Personal information
- Born: May 19, 1949 (age 77) Drew, Mississippi, U.S.
- Listed height: 6 ft 3 in (1.91 m)
- Listed weight: 212 lb (96 kg)

Career information
- High school: Drew
- College: Ole Miss (1968–1970)
- NFL draft: 1971 (1st round, 2nd overall pick)

Career history
- New Orleans Saints (1971–1982); Houston Oilers (1982–1983); Minnesota Vikings (1983–1984);

Awards and highlights
- UPI NFC Player of the Year (1978); Sporting News NFC Player of the Year (1978); 2× Pro Bowl (1978, 1979); New Orleans Saints Ring of Honor; New Orleans Saints Hall of Fame; NFLPA Alan Page Community Award (1978); Jack Horrigan Award (1983); SEC Player of the Year (1969); Walter Camp Memorial Trophy (1969); First-team All-American (1969); 2× First-team All-SEC (1969, 1970); SEC All-Time Team (1982); SEC Football Legends; Ole Miss Team of the Century; Ole Miss Rebels No. 18 retired; Gator Bowl Hall of Fame (1989); Sugar Bowl Hall of Fame (2017); Reds Bagnell Award (2011); Walter Camp Distinguished American Award (2018);

Career NFL statistics
- Passing attempts: 3,642
- Passing completions: 2,011
- Completion percentage: 55.2%
- TD–INT: 125–173
- Passing yards: 23,911
- Passer rating: 67.1
- Rushing yards: 2,197
- Rushing touchdowns: 18
- Stats at Pro Football Reference
- College Football Hall of Fame

= Archie Manning =

American football player (born 1949)

Elisha Archibald Manning III (born May 19, 1949) is an American former professional football quarterback who played in the National Football League (NFL) for 14 seasons, primarily with the New Orleans Saints. The patriarch of the Manning football dynasty, he is the father of quarterbacks Peyton and Eli Manning.

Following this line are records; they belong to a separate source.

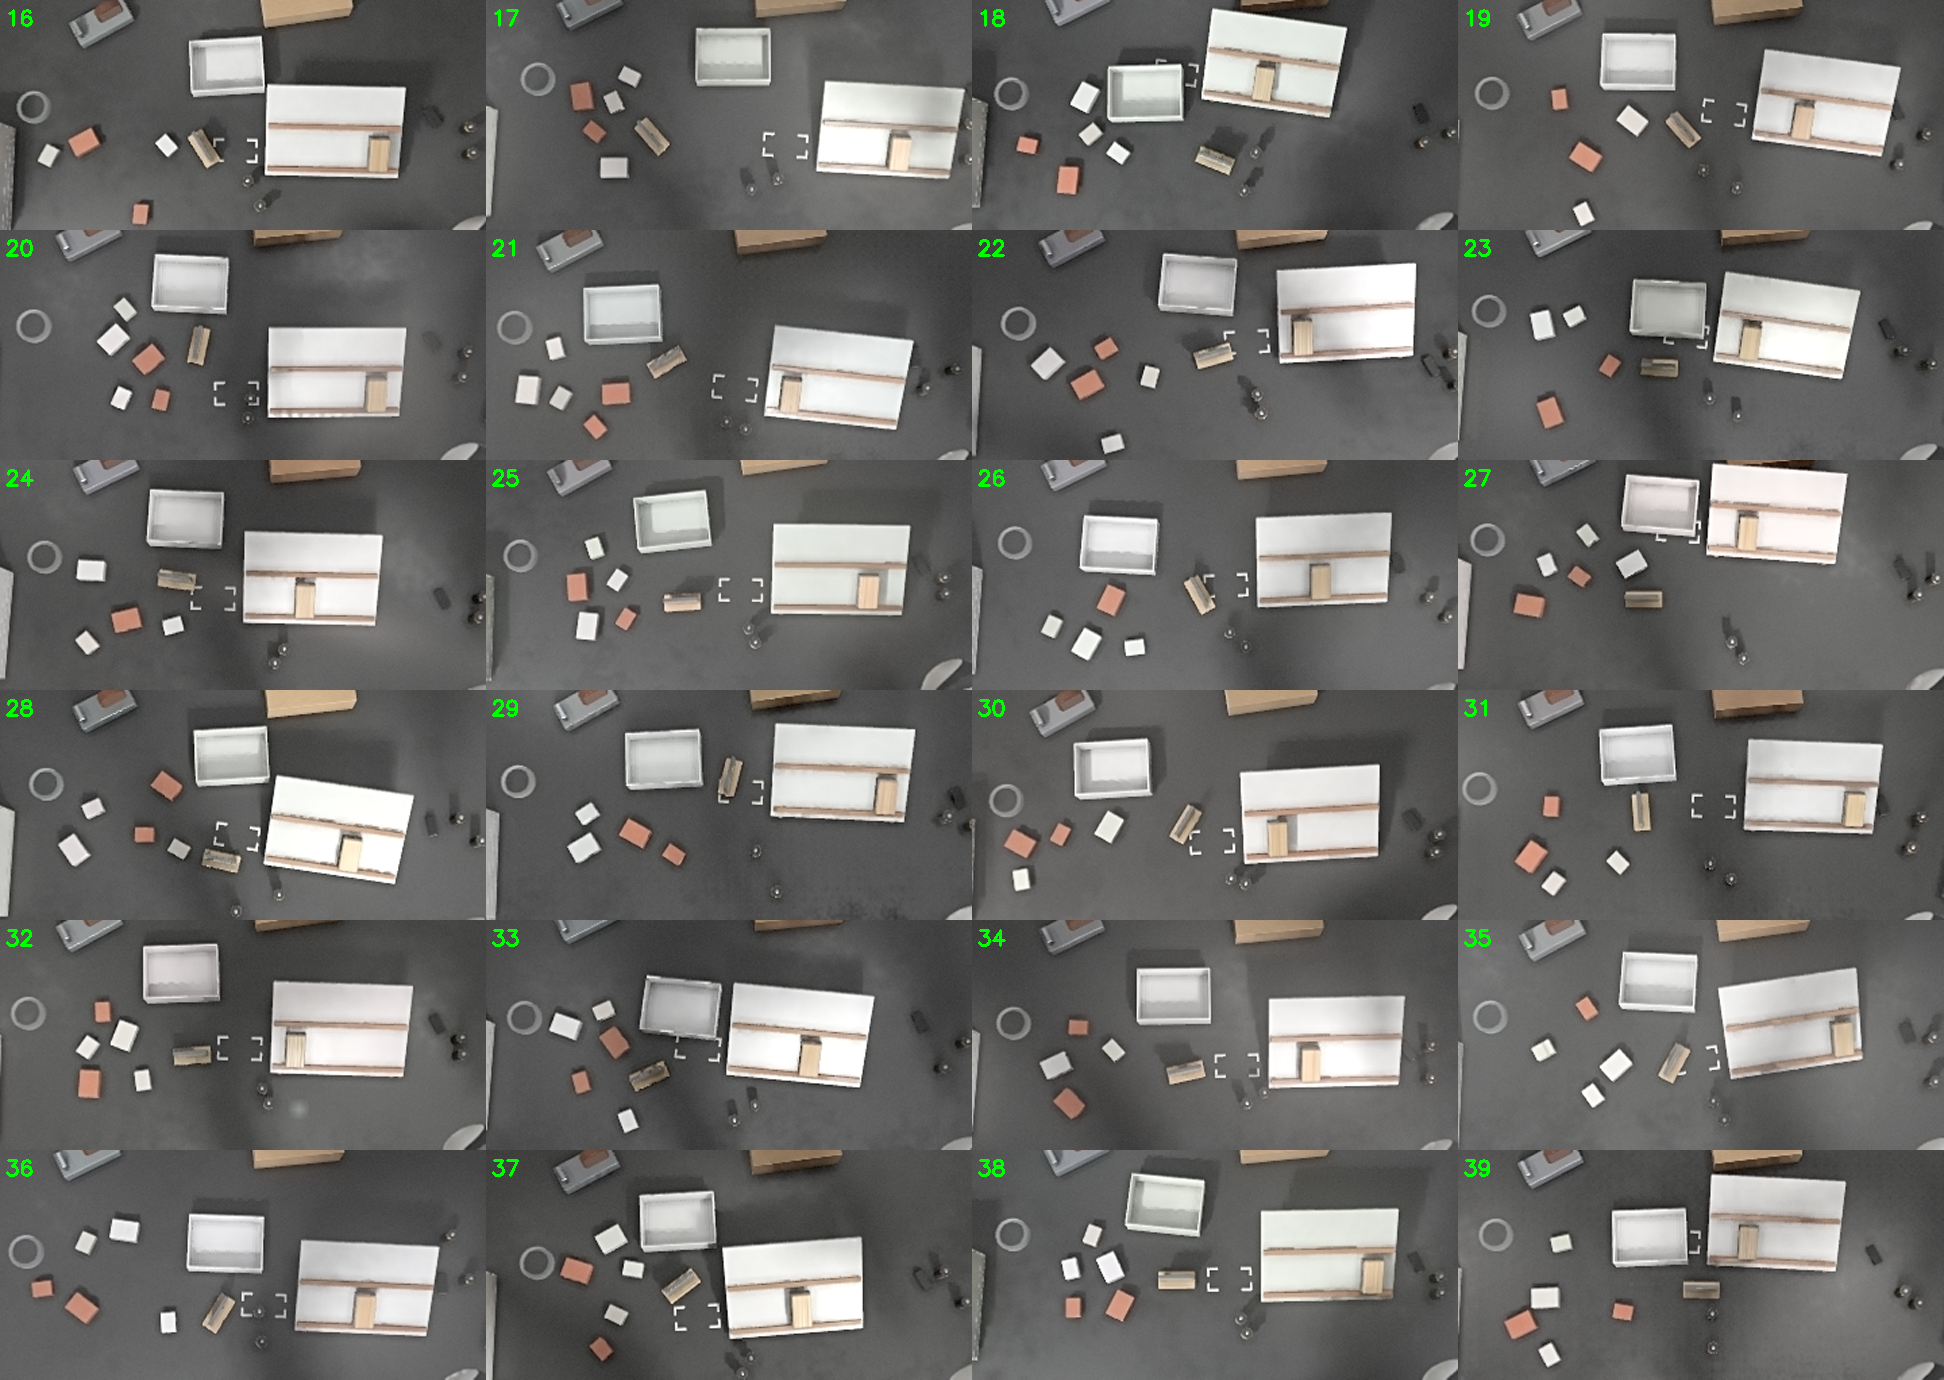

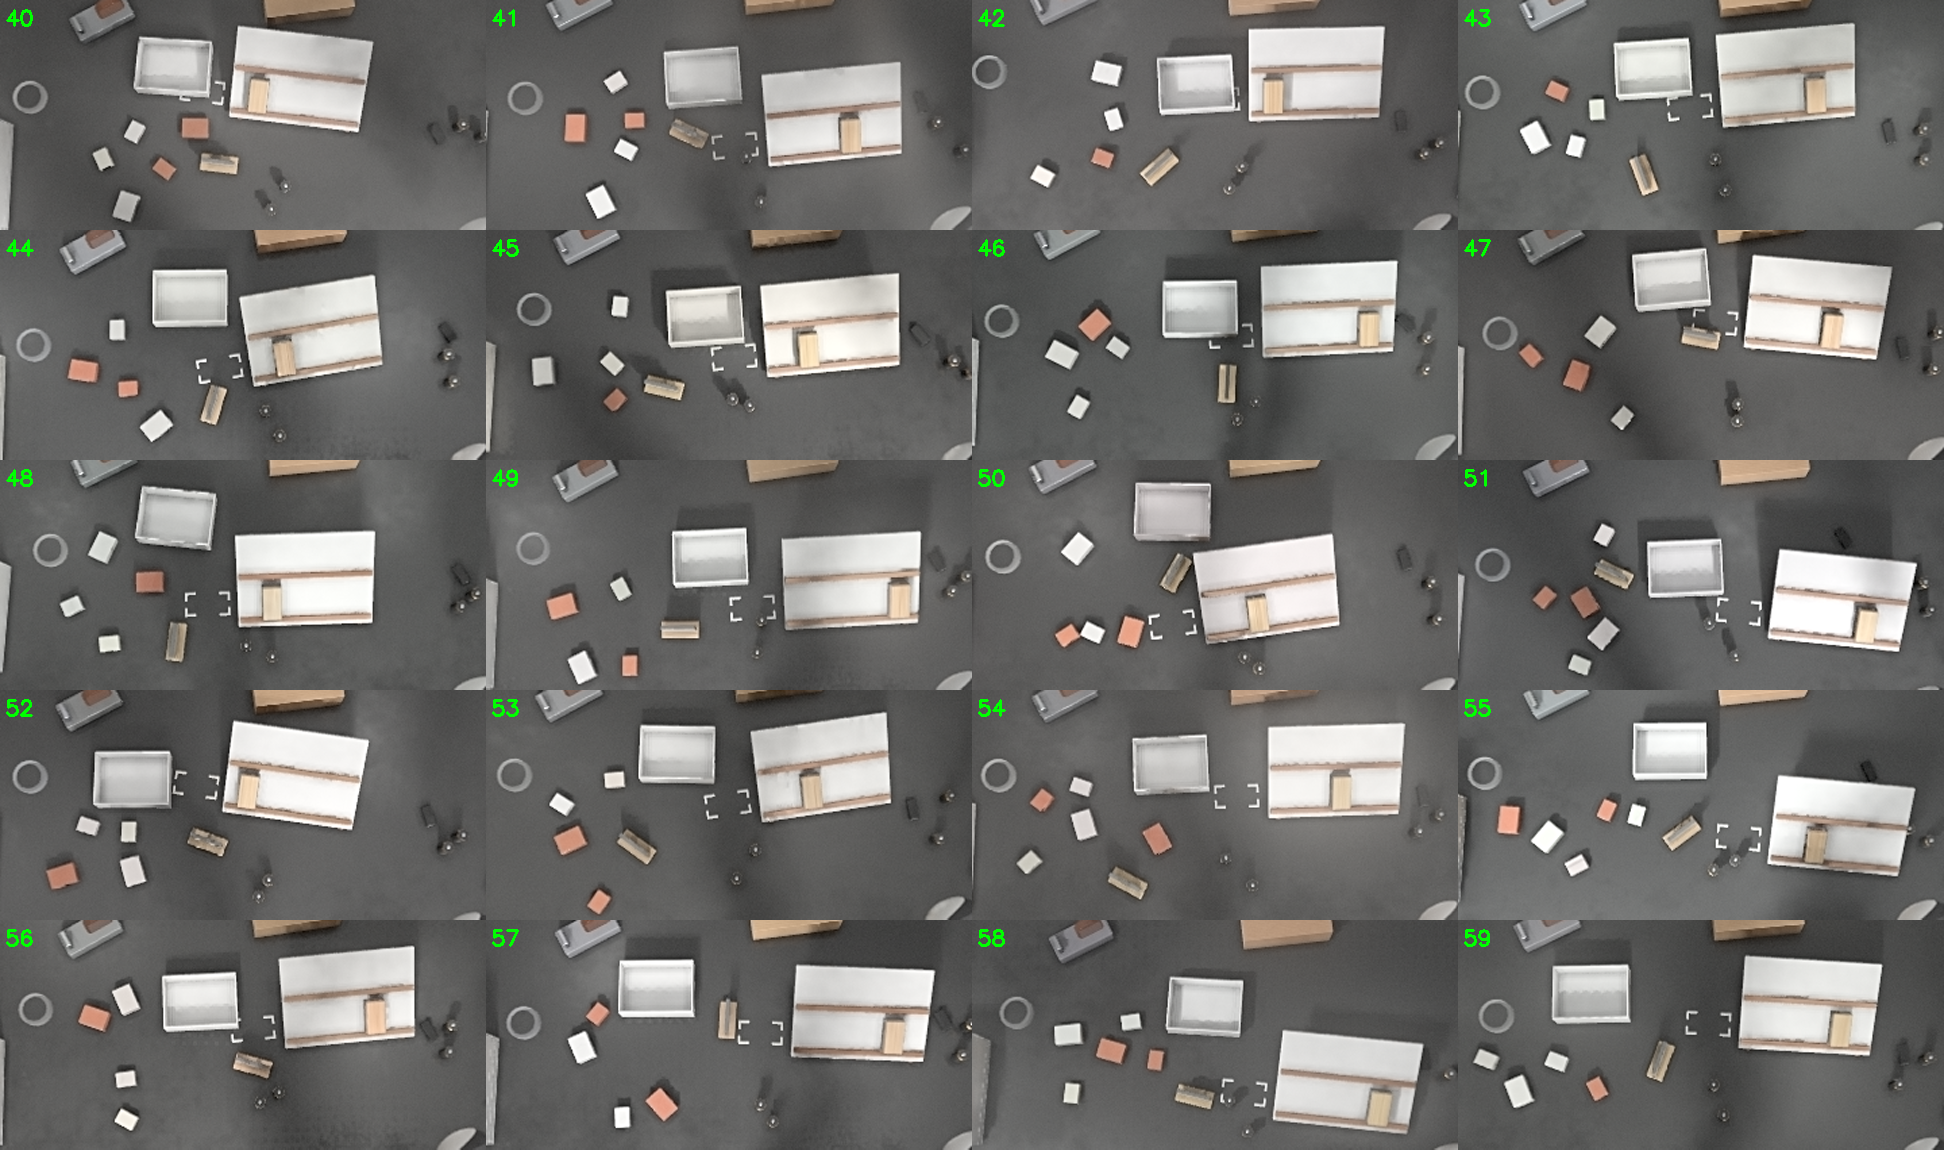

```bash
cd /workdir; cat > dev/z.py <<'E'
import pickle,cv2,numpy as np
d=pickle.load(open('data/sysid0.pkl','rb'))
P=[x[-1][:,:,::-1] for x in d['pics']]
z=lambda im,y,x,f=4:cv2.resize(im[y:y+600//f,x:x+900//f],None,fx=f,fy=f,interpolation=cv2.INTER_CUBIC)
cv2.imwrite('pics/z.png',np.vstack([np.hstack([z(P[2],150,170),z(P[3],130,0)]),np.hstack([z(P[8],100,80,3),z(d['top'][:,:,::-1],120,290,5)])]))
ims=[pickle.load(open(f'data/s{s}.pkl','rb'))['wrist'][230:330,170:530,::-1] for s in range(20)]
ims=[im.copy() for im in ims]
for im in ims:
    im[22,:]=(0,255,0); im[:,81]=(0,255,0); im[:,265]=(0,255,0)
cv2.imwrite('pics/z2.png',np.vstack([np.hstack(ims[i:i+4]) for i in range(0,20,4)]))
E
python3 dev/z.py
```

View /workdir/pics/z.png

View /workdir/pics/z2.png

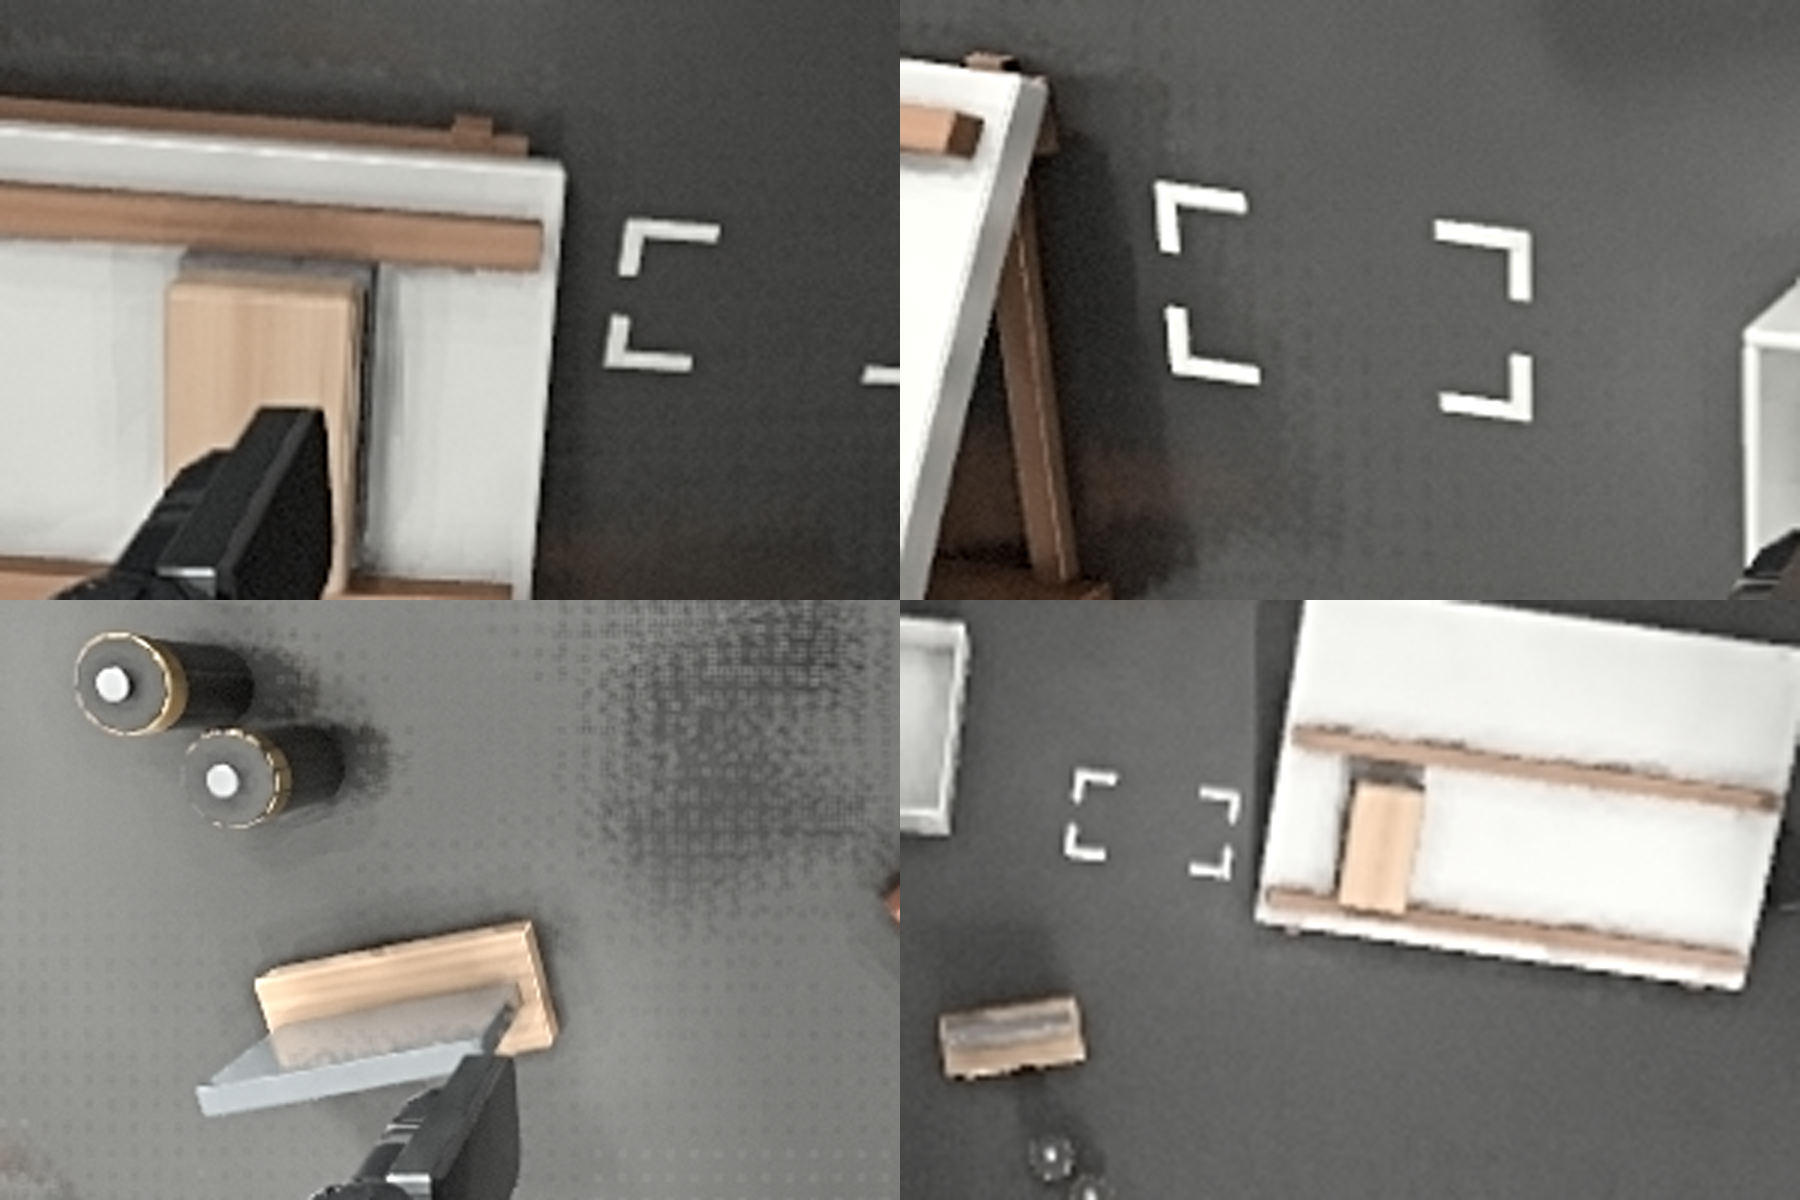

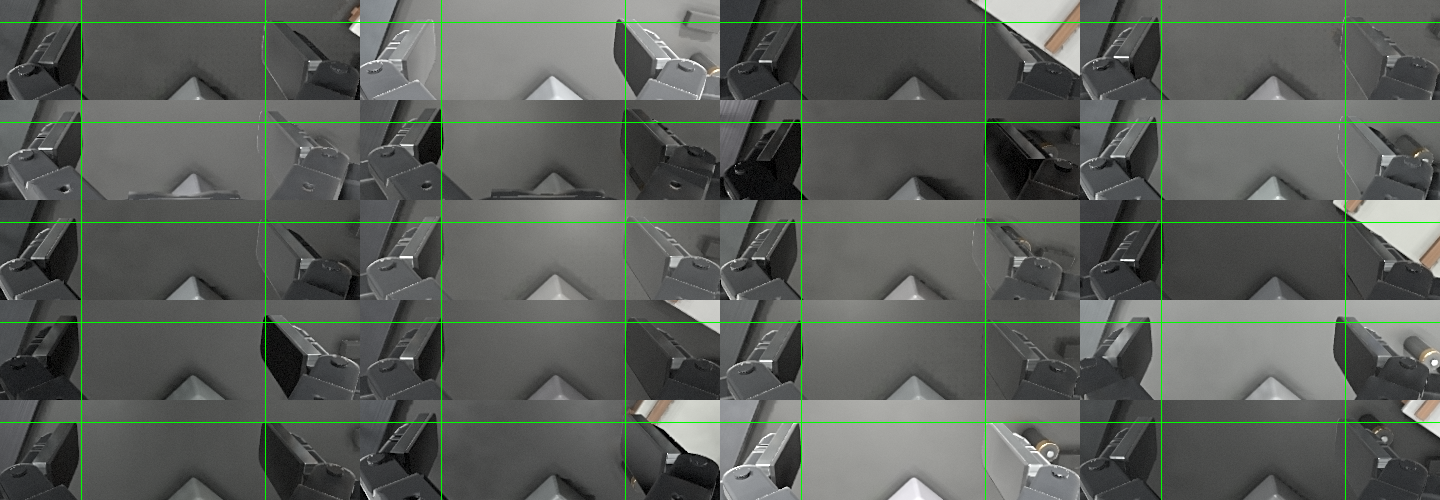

Manning played college football for the Ole Miss Rebels, winning SEC Player of the Year and the Walter Camp Memorial Trophy in 1969. He was selected second overall in the 1971 NFL draft by the Saints, where he spent his first 12 seasons and received two Pro Bowl selections. During his final two seasons, he was a member of the Houston Oilers and the Minnesota Vikings. He was inducted to the College Football Hall of Fame in 1989. Manning was also an inaugural inductee of the New Orleans Saints Hall of Fame in 1988 and the New Orleans Saints Ring of Honor in 2013.

==Early life==
Born in Drew, Mississippi, Manning is the son of Jane Elizabeth (née Nelson) and Elisha Archibald Manning Jr. He grew up heavily involved in football, basketball, baseball, and track. His father, known as "Buddy", was interested in Archie's sports activities, but the nature of his job left him little if any time for attending games. Instead, Archie III drew his inspiration from a local high school sports star, James Hobson. His mother was "a ubiquitous presence at all of his games, no matter what the sport or level." Manning attended Drew High School. Manning was selected in the Major League Baseball draft four times, first in 1967 by the Braves, twice by the White Sox, and finally by the Royals in 1971.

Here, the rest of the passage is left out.